Tourism flows could expand significantly. Pilgrimage traffic may increase dramatically. Northern Sri Lanka could experience fresh economic life through logistics, warehousing, hospitality and transport-linked investment. Rail integration could transform cargo movement. Port City itself could potentially position as part of wider South Asian financial and logistics networks. Indian middle-class tourism alone represents a market of extraordinary scale.

But none of those benefits materialise automatically merely because concrete is poured across the Palk Strait.

They require disciplined national strategy. And that is where the real debate should now begin. How porous would border movement become? Can Sri Lankan businesses realistically compete against Indian scale advantages?

Would labour mobility become politically explosive over time? How would narcotics trafficking, smuggling and illegal movement be monitored?

Would Sri Lanka gain tourists… or gradually become merely a transit appendage connected to Indian transport flows?

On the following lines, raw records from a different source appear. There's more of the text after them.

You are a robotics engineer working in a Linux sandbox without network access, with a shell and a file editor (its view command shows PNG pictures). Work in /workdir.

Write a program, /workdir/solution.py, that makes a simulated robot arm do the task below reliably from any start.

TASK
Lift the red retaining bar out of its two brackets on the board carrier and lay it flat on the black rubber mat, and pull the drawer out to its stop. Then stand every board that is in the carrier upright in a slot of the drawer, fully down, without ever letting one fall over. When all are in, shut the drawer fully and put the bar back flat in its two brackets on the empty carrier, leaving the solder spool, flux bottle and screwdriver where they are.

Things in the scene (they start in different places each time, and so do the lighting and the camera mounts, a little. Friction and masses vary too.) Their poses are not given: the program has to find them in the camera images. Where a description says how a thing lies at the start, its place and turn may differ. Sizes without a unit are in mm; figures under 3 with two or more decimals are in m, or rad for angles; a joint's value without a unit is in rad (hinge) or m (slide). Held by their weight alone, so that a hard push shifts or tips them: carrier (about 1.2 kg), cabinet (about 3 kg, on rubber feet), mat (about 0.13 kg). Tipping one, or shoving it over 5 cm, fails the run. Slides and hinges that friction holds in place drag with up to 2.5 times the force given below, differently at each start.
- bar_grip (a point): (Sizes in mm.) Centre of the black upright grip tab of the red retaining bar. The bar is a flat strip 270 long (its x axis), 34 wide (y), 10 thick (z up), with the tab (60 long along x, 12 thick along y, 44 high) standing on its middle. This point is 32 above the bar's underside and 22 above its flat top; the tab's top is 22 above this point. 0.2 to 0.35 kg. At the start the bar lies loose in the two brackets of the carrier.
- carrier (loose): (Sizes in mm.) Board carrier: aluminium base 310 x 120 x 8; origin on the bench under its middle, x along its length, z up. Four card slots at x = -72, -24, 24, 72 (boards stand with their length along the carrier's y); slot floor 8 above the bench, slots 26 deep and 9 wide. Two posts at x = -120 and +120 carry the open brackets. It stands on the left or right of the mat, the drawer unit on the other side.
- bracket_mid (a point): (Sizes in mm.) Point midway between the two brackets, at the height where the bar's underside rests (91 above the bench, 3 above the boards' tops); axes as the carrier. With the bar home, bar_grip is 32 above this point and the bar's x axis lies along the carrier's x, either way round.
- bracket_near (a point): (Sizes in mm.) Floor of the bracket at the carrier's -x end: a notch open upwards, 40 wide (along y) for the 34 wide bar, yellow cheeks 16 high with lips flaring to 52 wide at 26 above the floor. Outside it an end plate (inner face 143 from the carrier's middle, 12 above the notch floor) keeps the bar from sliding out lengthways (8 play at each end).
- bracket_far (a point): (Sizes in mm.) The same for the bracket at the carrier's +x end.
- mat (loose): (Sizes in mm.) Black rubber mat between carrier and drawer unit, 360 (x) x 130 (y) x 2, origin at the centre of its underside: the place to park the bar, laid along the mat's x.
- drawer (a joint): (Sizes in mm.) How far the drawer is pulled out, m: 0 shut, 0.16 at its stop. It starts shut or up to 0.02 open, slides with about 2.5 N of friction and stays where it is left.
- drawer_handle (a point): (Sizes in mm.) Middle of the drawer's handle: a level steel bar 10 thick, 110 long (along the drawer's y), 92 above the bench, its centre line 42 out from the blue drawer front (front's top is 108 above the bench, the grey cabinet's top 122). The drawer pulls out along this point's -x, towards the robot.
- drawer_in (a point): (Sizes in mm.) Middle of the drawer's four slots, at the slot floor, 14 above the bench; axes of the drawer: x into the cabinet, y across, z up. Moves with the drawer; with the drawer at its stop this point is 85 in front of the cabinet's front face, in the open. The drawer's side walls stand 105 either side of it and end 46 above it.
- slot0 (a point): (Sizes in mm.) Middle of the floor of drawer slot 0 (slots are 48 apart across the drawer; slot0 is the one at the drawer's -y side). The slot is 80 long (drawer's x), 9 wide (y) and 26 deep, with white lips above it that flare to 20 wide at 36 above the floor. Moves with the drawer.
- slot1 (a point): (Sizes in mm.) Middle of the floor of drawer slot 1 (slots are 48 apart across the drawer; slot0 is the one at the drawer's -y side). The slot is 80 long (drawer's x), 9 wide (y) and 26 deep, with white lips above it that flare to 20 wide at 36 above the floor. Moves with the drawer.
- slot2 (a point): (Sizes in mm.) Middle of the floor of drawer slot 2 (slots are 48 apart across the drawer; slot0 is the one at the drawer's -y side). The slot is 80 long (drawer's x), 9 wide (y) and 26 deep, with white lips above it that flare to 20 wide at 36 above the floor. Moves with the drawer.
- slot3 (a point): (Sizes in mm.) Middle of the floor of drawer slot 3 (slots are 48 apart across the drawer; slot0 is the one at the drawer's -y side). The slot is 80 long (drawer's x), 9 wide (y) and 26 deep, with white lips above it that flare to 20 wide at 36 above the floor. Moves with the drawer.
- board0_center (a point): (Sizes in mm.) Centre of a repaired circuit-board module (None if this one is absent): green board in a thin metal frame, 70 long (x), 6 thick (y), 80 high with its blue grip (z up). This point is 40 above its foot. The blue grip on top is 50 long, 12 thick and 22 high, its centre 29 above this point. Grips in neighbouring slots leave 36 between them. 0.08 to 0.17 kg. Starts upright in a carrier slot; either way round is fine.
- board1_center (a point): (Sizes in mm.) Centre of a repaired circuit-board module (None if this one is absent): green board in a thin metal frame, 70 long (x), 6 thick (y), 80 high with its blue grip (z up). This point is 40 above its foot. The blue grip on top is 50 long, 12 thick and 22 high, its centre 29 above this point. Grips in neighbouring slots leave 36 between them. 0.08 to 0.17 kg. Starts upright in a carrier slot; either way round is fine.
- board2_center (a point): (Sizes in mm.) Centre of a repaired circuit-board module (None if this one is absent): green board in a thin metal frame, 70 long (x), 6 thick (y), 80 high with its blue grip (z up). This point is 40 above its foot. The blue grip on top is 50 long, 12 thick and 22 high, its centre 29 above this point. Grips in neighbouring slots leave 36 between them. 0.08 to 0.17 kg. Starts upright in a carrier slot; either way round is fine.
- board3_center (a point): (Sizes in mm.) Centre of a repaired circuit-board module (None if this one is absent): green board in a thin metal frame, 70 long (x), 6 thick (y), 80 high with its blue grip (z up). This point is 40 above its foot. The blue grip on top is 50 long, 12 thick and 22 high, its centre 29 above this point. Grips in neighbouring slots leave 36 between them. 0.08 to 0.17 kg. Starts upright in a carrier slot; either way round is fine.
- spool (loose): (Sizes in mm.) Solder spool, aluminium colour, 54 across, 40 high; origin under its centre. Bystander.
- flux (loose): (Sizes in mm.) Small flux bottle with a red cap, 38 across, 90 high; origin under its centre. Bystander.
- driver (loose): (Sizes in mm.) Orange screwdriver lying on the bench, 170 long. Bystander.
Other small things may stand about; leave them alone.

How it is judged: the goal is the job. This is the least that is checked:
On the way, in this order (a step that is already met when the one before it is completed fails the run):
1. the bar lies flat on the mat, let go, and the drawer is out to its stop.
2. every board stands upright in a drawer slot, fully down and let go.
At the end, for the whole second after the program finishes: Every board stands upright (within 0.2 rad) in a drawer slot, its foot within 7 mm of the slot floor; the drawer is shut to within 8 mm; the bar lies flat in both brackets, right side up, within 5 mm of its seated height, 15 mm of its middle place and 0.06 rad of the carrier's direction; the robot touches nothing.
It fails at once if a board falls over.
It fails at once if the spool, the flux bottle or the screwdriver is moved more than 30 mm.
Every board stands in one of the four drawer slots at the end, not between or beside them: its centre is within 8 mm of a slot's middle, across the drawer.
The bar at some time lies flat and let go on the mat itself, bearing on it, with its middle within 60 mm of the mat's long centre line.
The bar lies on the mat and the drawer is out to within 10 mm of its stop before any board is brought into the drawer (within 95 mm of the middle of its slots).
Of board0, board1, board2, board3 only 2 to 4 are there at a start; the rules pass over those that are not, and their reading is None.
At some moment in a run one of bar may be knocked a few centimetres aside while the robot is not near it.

Would Mannar and Talaimannar genuinely industrialise… or simply become corridors through which larger external economic forces move?

And perhaps most delicately of all:
how would ordinary Sri Lankans psychologically perceive permanent physical linkage to India itself ?
That final question is often dismissed too casually by urban elites. It should not be.
Because economics and sovereignty are never entirely separate in the minds of smaller nations living beside giant neighbours.

The deeper geopolitical reality is impossible to ignore.
The Channel Tunnel linked two mature advanced economies operating within broader European institutional frameworks and carrying relatively comparable governance structures.
A Sri Lanka–India bridge would connect a massive continental power to a far smaller island economy carrying enormous economic asymmetry.

That makes the politics fundamentally different from the British-French experience.

Which perhaps explains why the proposal simultaneously excites economists, strategists, logisticians and investors while also generating anxiety, nationalism, sovereignty concerns and fears of eventual economic absorption.

And importantly:
those fears are not necessarily irrational.
Because history repeatedly demonstrates something uncomfortable but true.

When small economies physically integrate themselves with giant neighbours, the success or failure of that relationship depends less upon the bridge itself and far more upon whether the smaller state possesses the strategic discipline, institutional competence and negotiating intelligence to protect its own long-term interests after the bridge is built. Otherwise connectivity can slowly become dependency. And nations often realise that distinction far too late.